Ingolstadt
Einmal unten durch

Die Kommunalbetriebe verlegen einen neuen Kanal am Hauptbahnhof - und der Zugverkehr läuft weiter

09.08.2018 | Stand 23.09.2023, 4:21 Uhr
Sabine Kaczynski
Schweres Gerät: Die Vortriebsmaschine (oben und unten links) mit zwei der vier Vortriebszylindern (gelb), die sich unter dem Hauptbahnhof durchgraben wird, ging gestern in Betrieb. Helmut Benegui (unten rechts), Bereichsleiter Wasserversorgung und Entwässerung bei den Kommunalbetrieben, präsentiert eins der Stahlbetonrohre, die für den Mischwasserkanal verwendet werden. −Foto: Fotos: Kaczynski

Ingolstadt (DK) Der alte Mischwasserkanal aus den 1920er Jahren, der unter den Gleisen des Hauptbahnhofs verläuft, hat ausgedient - ein neuer muss her. 1,4 Meter Durchmesser wird er haben und auf 220 Metern quer von der Martin-Hemm-Straße auf Ringseer Seite bis zum Parkhaus in der Elisabethstraße verlaufen, und zwar knapp drei Meter unterhalb der Schienen. Gestern begannen die Bauarbeiten.

Die Kommunalbetriebe verwenden für den Kanalneubau in Ingolstadt erstmals eine bemannte offene Vortriebsmaschine, damit der Bahnverkehr während der Baumaßnahme weitestgehend weiterlaufen kann. "Innerhalb von zwei Wochen wollen wir uns unter den Gleisen durchgraben und den Kanal auf dieser Strecke fertigstellen", erklärt Marcus Plank von den Ingolstädter Kommunalbetrieben, der Bauleiter des Projekts ist.

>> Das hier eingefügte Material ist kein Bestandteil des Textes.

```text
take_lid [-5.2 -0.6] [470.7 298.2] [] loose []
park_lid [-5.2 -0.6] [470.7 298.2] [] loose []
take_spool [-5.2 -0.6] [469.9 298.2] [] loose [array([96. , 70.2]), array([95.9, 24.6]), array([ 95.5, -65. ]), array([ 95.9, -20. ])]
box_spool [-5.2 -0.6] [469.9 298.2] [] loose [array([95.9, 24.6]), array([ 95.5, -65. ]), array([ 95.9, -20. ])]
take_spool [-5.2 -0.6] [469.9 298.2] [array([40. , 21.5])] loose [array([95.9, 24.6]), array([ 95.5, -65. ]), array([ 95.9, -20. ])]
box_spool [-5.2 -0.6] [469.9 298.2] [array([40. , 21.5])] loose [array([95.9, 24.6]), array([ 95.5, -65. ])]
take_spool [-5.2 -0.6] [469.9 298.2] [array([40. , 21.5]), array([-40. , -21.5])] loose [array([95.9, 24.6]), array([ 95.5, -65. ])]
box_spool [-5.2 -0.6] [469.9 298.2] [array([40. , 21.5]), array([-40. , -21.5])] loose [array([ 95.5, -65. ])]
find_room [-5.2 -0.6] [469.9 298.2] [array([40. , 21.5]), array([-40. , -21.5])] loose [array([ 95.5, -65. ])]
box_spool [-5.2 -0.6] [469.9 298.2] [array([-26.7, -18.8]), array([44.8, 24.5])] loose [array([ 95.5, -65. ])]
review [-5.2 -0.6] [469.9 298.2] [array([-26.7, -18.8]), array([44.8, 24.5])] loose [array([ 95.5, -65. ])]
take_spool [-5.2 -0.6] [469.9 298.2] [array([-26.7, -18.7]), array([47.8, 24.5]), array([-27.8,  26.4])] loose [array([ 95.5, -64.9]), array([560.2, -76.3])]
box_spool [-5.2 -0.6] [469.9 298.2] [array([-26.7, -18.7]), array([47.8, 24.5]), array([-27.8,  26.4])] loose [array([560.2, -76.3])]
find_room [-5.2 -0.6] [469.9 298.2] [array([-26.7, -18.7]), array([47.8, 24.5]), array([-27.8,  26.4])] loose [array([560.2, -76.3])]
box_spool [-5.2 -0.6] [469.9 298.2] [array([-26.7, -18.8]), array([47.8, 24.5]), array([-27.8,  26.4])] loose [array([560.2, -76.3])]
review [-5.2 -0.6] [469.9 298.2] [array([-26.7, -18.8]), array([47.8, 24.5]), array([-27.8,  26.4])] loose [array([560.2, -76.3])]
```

Man hat sich in erster Linie für diese Variante entschieden, weil das Gebiet um den Hauptbahnhof "kampfmittelverdächtig" ist. Auch wenn im Vorfeld durch Messungen ein Bombenfund aus dem Zweiten Weltkrieg nahezu ausgeschlossen werden konnte, besteht dennoch die Gefahr, dass ein unbemanntes und geschlossenes Gerät durch Betonbrocken oder Holzstämme, die unter den Schienen liegen könnten, beschädigt wird und dann mit großem Aufwand geborgen werden muss. "Dieses Szenario wollten wir unbedingt vermeiden. Daher ist es wichtig, dass der Maschinenführer sehen kann, wo gegraben wird, um gegebenenfalls reagieren zu können", meint der Bauleiter. 24 Stunden am Tag wird die Maschine daher ab heute besetzt sein und sich unter dem Bahnhof durchgraben. Die Funktionsweise der Vortriebsmaschine ist dabei beeindruckend: Vier Vortriebszylinder üben je 350 Tonnen Druck auf einen Ring aus, der die riesige Maschine dann nach vorne drückt. Der Baggerarm, der an der Front des Geräts angebracht ist, gräbt den Abraum weg, der über Förderbänder aus dem zukünftigen Kanal abtransportiert wird. So kann sich die Maschine immer weiter vorwärts arbeiten. Immer, wenn sie vier Meter zurückgelegt hat, werden in einem nächsten Schritt dann in dem entstandenen Raum die gewaltigen Rohre - erneut mit Hilfe der Vortriebszylinder - verlegt: Vier Meter Länge, acht Tonnen Gewicht und 1,4 Meter Durchmesser hat so ein Stahlbetonrohr, das dann in das ausgeschnittene Loch passt. Der Ringspalt, der zwischen Schneide und Rohr entsteht, wird zur Festigung zwischen Kanal und Lockergestein und auch zur Schmierung mit einer Bentonitsuspension ausgefüllt. Sukzessive werden die Rohre nun aneinandergefügt und der neue Mischwasserkanal entsteht.

"Während der kompletten Bauphase laufen umfangreiche Gleisvermessungen, die Schienen werden also ständig überwacht. Setzungen oder irgendwelche Bewegungen werden daher sofort registriert. Entsteht eine kritische Situation, können wir dann direkt eingreifen", betont der Bauleiter. "Das war auch eine Vorgabe der Bahn." Die Sicherheit für die Reisenden ist also gewährleistet - und das ist auch gut so, denn der Bahnverkehr wird während der Kanalbauarbeiten durchgehend weiterlaufen. Lediglich die Gleise, unter denen gerade direkt gearbeitet wird, werden gesperrt. "Wir arbeiten hier eng mit der Bahn zusammen und stimmen uns ständig ab", versichert Bauleiter Marcus Plank.